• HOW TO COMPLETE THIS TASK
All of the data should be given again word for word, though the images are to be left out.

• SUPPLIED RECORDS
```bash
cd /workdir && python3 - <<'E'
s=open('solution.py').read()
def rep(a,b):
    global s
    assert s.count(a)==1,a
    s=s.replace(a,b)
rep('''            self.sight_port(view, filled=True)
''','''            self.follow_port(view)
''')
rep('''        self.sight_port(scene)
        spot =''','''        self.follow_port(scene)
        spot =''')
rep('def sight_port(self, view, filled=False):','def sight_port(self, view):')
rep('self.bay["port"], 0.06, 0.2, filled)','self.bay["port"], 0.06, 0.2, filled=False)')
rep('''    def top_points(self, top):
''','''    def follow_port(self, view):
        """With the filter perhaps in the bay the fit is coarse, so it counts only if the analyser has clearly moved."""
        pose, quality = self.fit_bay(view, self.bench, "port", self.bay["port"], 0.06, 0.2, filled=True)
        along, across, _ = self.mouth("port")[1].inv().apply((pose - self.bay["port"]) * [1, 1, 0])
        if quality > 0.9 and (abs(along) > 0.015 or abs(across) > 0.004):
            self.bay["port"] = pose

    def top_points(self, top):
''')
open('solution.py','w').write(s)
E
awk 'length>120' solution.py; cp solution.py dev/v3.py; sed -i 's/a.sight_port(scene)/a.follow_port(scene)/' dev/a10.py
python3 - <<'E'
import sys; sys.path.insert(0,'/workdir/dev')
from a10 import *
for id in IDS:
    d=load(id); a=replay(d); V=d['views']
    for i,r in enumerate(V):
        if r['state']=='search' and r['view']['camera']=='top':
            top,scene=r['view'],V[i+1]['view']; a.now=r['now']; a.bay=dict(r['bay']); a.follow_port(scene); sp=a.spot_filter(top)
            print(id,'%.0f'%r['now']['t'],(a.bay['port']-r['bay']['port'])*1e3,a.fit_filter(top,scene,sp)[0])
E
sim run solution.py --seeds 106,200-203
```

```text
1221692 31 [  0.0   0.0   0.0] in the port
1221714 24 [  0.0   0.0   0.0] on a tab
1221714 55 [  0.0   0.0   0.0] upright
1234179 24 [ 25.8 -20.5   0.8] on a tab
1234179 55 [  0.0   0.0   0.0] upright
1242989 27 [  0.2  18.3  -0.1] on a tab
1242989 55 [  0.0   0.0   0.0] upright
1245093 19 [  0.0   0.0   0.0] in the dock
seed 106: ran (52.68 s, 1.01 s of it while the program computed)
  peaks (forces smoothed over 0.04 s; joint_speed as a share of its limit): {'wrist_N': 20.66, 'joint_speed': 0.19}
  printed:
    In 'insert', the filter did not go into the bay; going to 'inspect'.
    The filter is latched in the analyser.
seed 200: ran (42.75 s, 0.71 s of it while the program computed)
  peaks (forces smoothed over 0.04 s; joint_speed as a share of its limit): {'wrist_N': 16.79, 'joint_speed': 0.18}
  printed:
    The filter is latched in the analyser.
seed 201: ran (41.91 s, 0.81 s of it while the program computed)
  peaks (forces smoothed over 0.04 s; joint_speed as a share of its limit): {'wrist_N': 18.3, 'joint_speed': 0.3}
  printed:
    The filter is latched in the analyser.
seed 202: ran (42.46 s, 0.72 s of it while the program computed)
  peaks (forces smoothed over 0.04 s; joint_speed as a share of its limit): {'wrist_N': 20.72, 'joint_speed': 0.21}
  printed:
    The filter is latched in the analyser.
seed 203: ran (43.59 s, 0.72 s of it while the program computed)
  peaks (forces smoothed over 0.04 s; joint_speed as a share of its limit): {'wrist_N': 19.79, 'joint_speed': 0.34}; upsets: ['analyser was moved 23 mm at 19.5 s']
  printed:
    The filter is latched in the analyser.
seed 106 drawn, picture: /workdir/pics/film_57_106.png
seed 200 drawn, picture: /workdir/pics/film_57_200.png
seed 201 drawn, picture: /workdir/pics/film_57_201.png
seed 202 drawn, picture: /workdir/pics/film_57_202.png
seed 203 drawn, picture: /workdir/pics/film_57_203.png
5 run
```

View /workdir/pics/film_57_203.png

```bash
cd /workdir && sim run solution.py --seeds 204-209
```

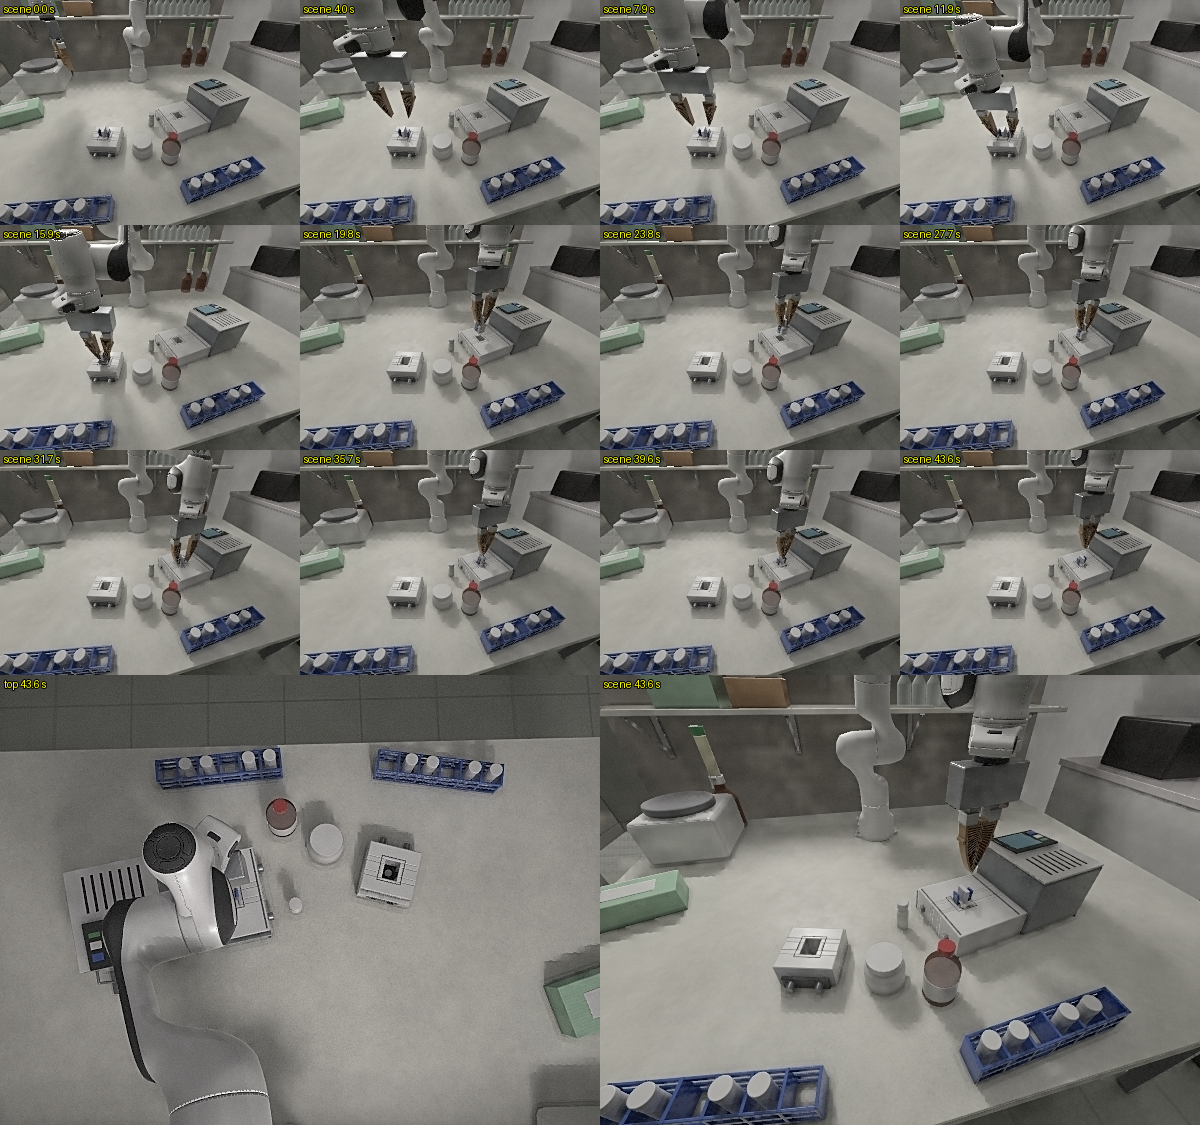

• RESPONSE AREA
```bash
cd /workdir && python3 - <<'E'
s=open('solution.py').read()
def rep(a,b):
    global s
    assert s.count(a)==1,a
    s=s.replace(a,b)
rep('''            self.sight_port(view, filled=True)
''','''            self.follow_port(view)
''')
rep('''        self.sight_port(scene)
        spot =''','''        self.follow_port(scene)
        spot =''')
rep('def sight_port(self, view, filled=False):','def sight_port(self, view):')
rep('self.bay["port"], 0.06, 0.2, filled)','self.bay["port"], 0.06, 0.2, filled=False)')
rep('''    def top_points(self, top):
''','''    def follow_port(self, view):
        """With the filter perhaps in the bay the fit is coarse, so it counts only if the analyser has clearly moved."""
        pose, quality = self.fit_bay(view, self.bench, "port", self.bay["port"], 0.06, 0.2, filled=True)
        along, across, _ = self.mouth("port")[1].inv().apply((pose - self.bay["port"]) * [1, 1, 0])
        if quality > 0.9 and (abs(along) > 0.015 or abs(across) > 0.004):
            self.bay["port"] = pose

    def top_points(self, top):
''')
open('solution.py','w').write(s)
E
awk 'length>120' solution.py; cp solution.py dev/v3.py; sed -i 's/a.sight_port(scene)/a.follow_port(scene)/' dev/a10.py
python3 - <<'E'
import sys; sys.path.insert(0,'/workdir/dev')
from a10 import *
for id in IDS:
    d=load(id); a=replay(d); V=d['views']
    for i,r in enumerate(V):
        if r['state']=='search' and r['view']['camera']=='top':
            top,scene=r['view'],V[i+1]['view']; a.now=r['now']; a.bay=dict(r['bay']); a.follow_port(scene); sp=a.spot_filter(top)
            print(id,'%.0f'%r['now']['t'],(a.bay['port']-r['bay']['port'])*1e3,a.fit_filter(top,scene,sp)[0])
E
sim run solution.py --seeds 106,200-203
```

```text
1221692 31 [  0.0   0.0   0.0] in the port
1221714 24 [  0.0   0.0   0.0] on a tab
1221714 55 [  0.0   0.0   0.0] upright
1234179 24 [ 25.8 -20.5   0.8] on a tab
1234179 55 [  0.0   0.0   0.0] upright
1242989 27 [  0.2  18.3  -0.1] on a tab
1242989 55 [  0.0   0.0   0.0] upright
1245093 19 [  0.0   0.0   0.0] in the dock
seed 106: ran (52.68 s, 1.01 s of it while the program computed)
  peaks (forces smoothed over 0.04 s; joint_speed as a share of its limit): {'wrist_N': 20.66, 'joint_speed': 0.19}
  printed:
    In 'insert', the filter did not go into the bay; going to 'inspect'.
    The filter is latched in the analyser.
seed 200: ran (42.75 s, 0.71 s of it while the program computed)
  peaks (forces smoothed over 0.04 s; joint_speed as a share of its limit): {'wrist_N': 16.79, 'joint_speed': 0.18}
  printed:
    The filter is latched in the analyser.
seed 201: ran (41.91 s, 0.81 s of it while the program computed)
  peaks (forces smoothed over 0.04 s; joint_speed as a share of its limit): {'wrist_N': 18.3, 'joint_speed': 0.3}
  printed:
    The filter is latched in the analyser.
seed 202: ran (42.46 s, 0.72 s of it while the program computed)
  peaks (forces smoothed over 0.04 s; joint_speed as a share of its limit): {'wrist_N': 20.72, 'joint_speed': 0.21}
  printed:
    The filter is latched in the analyser.
seed 203: ran (43.59 s, 0.72 s of it while the program computed)
  peaks (forces smoothed over 0.04 s; joint_speed as a share of its limit): {'wrist_N': 19.79, 'joint_speed': 0.34}; upsets: ['analyser was moved 23 mm at 19.5 s']
  printed:
    The filter is latched in the analyser.
seed 106 drawn, picture: /workdir/pics/film_57_106.png
seed 200 drawn, picture: /workdir/pics/film_57_200.png
seed 201 drawn, picture: /workdir/pics/film_57_201.png
seed 202 drawn, picture: /workdir/pics/film_57_202.png
seed 203 drawn, picture: /workdir/pics/film_57_203.png
5 run
```

View /workdir/pics/film_57_203.png

```bash
cd /workdir && sim run solution.py --seeds 204-209
```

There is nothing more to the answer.